We think we’re shocked at Trump, but we aren’t, we are shocked at Trump like we are shocked at Mr. Magoo. Magoo isn’t shocking, he does the same dammed thing in every episode. “Trump does something shocking” is now a template, automatically substituted for “Trump does something.” Name something shocking he’s done. I defy you to surprise me with anything he has done.
He’s as basic and average as a guy can be, considering the life he’s been exposed to. He’s your basic, average guy with a billion dollars, who Magooed his way to the White House by stepping between every dammed mud puddle along the way. Trump’s good fortune? Shocking. Trump? As boring and predictable as a blind man plowing his car into a crowd of nuns and orphans.
J: What?
T: Don’t overthink the imagery.
J: Can I unthink it?
T: Ok, a crowd of Pat Boone fans.
J: Much better.
T: You’re welcome.
J: Well, anyway – how much of that unshockingness is our becoming inured to what would previously have been shocking? There’s never been a president, or any politician really, who flouted the established norms of political behavior the way Trump does. It’s become almost expected that Trump will not only do the wrong thing, but he will do it in the way that is calculated to cause the maximum amount of turmoil. It’s as if he thrives on chaos, and perhaps he does. It’s no way to run a railroad though, much less a country.
T: The perception of Trump is shocking, because our bundles expect political leaders to act a certain way. I used to yell at the computer screen during 538 podcasts because Harry Enten kept insisting that Trump would learn how to act presidential and pivot. You can scour our blog, and you’ll find all sorts of examples of me calling people out for predicting anything from Trump beyond what he’s always been.
I’ve seen tons of people – you, for example – talk about Trump as if he thinks about the repercussions of his actions. But he doesn’t think about anything. He reacts to everything, and his instincts always take over.
J: No, Trump doesn’t think about the repercussions of his actions. He doesn’t think about how they fit into his grand strategy, because he HAS no grand strategy, unless “make as much money as possible off the government” is a strategy.

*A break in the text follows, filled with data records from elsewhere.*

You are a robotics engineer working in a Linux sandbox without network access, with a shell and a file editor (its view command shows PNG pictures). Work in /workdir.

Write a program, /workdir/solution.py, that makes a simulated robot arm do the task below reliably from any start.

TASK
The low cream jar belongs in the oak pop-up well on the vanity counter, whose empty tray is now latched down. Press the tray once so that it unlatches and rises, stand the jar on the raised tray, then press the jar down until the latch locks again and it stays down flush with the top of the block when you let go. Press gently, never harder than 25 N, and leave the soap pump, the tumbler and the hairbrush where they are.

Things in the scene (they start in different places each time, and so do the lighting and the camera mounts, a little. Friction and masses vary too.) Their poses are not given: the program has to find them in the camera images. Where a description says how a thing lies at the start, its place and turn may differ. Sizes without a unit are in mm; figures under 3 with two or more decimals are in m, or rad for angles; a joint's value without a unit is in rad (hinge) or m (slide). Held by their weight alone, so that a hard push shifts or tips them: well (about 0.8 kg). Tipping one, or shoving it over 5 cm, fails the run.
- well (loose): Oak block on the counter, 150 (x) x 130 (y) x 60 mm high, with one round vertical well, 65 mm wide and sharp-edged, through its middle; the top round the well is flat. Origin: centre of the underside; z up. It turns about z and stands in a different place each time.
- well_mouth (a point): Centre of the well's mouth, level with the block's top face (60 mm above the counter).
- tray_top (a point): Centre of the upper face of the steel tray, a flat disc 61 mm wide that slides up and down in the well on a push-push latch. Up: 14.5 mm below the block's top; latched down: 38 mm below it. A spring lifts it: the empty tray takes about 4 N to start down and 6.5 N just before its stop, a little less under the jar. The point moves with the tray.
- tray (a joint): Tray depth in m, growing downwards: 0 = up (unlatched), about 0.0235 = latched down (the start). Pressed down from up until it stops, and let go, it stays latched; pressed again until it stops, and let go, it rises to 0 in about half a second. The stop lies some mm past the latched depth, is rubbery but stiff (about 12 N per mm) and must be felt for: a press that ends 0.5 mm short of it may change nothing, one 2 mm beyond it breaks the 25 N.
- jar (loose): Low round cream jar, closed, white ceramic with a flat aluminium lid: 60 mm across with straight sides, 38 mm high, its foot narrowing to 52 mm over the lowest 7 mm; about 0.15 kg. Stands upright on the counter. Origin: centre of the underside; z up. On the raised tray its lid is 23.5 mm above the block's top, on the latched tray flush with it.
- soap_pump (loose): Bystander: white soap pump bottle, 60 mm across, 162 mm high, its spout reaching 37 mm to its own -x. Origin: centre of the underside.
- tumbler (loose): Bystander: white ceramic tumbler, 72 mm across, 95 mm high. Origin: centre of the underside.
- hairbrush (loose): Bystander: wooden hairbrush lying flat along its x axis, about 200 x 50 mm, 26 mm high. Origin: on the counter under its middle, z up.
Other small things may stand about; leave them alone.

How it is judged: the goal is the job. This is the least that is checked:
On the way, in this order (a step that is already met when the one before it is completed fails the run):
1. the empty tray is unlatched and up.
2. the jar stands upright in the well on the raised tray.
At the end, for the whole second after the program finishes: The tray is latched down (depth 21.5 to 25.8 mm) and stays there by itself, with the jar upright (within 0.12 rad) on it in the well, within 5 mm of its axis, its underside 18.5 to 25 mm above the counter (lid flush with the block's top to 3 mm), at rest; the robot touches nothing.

But I don’t think Trump is dumb. He’s a venal, pathological liar; he’s greedy, unprincipled and ideologically bankrupt. But he isn’t dumb. He was smart enough to convince the Joe Lunchbuckets of the Midwest that he was going to be their champion when he had no intention of helping them, and in fact was planning on actively hurting them with his tariffs.
He was smart enough to understand that sound bites are good enough, and to use all the free media he got to sneak in ahead of Clinton. He’s calculating and pretty much uncaring about anything that isn’t Trump-business related, but he’s not dumb.
T: I think you are still attributing conscious thought to what, for Trump, were instinctual actions, based on his lifetime bundle. Trump doesn’t calculate. I submit, with emphasis, that Trump has never demonstrated the capacity to calculate.
J: I’m heading for the kitchen. And I am going to will myself to choke down a chocolate donut.
T: I should go eat a Brussels sprout, just to prove I have free will.
But we both know that ain’t happening.